1.Mary is selling her craft to earn money she sells her bracelets for $6 and her necklaces for $10 her goal is to make at least $120 in sales which of the following represents three possible solutions to the problem
A.6x+10y<120
(5,10),(10,5),and(15,0)are three possible solutions.
B.6x+10y>=120
(5,9),(10,6),and(15,3)are three possible solutions.
C.6x-10y<120
(5,5),(10,10),and(15,15)are three possible solutions.
D.7x+5y<=140
(7,21),(14,14),and(21,7)are three possible solutions.
I think it's A.6x+10y<120
(5,10),(10,5),and(15,0)are three possible solutions. please correct me if I'm wrong.
disagree.
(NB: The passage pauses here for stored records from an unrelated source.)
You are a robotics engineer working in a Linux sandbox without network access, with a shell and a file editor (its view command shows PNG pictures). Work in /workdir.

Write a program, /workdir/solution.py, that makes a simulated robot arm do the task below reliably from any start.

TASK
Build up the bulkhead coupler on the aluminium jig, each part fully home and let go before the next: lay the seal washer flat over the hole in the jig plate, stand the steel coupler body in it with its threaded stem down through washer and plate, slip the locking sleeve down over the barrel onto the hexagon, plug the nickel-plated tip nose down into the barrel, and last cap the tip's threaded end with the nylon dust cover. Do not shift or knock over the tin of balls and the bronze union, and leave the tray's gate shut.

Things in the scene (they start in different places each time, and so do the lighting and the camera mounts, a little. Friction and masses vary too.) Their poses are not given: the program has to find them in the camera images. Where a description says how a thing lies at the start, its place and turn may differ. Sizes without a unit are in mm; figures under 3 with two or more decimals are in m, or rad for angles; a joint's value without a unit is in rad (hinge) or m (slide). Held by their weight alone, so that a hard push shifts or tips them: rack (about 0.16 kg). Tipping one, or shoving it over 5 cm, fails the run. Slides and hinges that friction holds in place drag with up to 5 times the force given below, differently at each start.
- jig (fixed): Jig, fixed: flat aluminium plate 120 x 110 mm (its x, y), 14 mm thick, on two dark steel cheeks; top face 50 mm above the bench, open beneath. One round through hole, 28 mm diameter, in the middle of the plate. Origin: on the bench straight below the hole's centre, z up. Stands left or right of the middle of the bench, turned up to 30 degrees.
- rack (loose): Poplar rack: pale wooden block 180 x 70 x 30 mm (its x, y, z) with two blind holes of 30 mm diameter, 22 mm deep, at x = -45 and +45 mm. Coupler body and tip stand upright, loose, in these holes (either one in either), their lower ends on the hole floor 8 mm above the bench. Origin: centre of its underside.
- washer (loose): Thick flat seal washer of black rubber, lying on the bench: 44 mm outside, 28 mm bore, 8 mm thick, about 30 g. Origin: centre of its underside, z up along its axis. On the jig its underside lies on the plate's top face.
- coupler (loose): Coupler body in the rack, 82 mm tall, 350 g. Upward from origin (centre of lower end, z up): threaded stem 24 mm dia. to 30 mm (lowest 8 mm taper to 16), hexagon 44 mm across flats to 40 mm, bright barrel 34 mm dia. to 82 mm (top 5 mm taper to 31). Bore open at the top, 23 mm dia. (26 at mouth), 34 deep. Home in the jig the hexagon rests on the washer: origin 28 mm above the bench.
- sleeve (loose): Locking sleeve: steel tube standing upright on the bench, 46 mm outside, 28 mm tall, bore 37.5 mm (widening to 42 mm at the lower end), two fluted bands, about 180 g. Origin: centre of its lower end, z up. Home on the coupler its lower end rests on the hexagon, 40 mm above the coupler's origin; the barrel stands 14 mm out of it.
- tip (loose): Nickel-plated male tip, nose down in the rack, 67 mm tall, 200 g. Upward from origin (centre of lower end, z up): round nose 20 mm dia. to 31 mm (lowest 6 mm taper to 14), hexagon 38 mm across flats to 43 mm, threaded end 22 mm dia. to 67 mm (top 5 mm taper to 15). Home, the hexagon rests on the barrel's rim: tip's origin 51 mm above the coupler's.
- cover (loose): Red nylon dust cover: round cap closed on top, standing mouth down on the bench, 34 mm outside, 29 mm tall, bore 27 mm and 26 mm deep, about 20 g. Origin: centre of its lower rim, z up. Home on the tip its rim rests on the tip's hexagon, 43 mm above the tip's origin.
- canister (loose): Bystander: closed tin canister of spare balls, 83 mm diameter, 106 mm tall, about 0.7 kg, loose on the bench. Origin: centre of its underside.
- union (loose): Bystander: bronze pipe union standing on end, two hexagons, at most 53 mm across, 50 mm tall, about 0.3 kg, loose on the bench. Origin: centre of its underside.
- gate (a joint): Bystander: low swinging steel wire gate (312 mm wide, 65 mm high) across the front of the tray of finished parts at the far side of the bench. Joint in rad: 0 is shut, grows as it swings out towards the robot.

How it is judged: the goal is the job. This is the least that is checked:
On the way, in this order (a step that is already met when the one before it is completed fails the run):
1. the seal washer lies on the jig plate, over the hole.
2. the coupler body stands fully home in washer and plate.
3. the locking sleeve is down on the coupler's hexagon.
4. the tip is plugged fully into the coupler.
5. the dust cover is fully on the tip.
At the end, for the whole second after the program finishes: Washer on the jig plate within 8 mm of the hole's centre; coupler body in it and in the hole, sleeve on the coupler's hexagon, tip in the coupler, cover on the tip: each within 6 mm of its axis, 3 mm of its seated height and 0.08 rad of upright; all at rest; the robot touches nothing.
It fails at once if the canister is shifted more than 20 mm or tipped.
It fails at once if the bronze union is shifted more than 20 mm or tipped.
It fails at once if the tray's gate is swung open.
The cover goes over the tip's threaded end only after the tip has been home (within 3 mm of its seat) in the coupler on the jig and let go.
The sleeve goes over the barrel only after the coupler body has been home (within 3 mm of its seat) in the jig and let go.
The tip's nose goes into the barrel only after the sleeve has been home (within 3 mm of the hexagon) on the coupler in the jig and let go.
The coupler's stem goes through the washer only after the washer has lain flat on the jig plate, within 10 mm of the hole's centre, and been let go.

She wants 6x+10y to be BIGGER or equal to 120
It said she wants to "make at least $120"
To me that means that your relation should contain > 120 or ≥ 120
This automatically ruled out 2 of the 4 statements, and in D she limits her sales to $140
A quick check will show that the 3 points given for
6x + 10y ≥ 120 all work
So the answer to this would be B or D??? if I have another choice i'd say D. Am I correct.
You are correct! The correct option is A.
To check if this option represents the three possible solutions, we can substitute the values in the inequalities.
Let's take the first solution (5, 10):
6(5) + 10(10) = 30 + 100 = 130
Since 130 is greater than 120, the inequality 6x + 10y < 120 is true for this solution.
Similarly, for the second solution (10, 5):
6(10) + 10(5) = 60 + 50 = 110
Since 110 is less than 120, the inequality 6x + 10y < 120 is true for this solution as well.
For the third solution (15, 0):
6(15) + 10(0) = 90 + 0 = 90
Since 90 is less than 120, the inequality 6x + 10y < 120 is true for this solution too.
Therefore, all three solutions satisfy the inequality 6x + 10y < 120, making option A the correct choice.